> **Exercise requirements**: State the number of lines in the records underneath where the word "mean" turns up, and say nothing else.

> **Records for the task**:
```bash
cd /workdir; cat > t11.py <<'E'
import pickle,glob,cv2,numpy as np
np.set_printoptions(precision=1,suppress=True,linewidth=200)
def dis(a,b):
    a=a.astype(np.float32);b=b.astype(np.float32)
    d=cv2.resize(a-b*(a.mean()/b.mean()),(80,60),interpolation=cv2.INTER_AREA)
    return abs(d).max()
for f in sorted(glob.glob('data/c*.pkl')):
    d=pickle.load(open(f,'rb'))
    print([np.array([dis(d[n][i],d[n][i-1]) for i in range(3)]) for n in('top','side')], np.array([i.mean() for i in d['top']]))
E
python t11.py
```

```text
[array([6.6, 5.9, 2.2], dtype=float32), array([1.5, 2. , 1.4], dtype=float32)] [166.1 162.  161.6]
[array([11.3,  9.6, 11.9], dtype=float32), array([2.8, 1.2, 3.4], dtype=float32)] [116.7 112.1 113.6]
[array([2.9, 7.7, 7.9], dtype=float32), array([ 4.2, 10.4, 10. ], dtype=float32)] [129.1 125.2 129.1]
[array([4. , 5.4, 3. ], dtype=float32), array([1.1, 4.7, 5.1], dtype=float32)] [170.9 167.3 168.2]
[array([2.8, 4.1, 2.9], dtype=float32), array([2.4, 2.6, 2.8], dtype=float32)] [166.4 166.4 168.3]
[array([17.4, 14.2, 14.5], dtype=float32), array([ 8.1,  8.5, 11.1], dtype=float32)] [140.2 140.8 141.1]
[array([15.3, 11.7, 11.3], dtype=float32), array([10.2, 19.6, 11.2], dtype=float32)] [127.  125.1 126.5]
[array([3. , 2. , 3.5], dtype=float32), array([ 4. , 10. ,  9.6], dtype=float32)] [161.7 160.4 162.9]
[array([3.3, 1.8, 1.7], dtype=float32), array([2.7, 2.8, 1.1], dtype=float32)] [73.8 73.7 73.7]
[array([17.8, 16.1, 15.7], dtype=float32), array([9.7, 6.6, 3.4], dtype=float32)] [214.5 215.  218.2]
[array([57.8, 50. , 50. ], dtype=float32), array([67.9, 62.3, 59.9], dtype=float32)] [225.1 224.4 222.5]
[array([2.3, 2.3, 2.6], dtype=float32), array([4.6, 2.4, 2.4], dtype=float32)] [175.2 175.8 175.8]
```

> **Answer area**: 2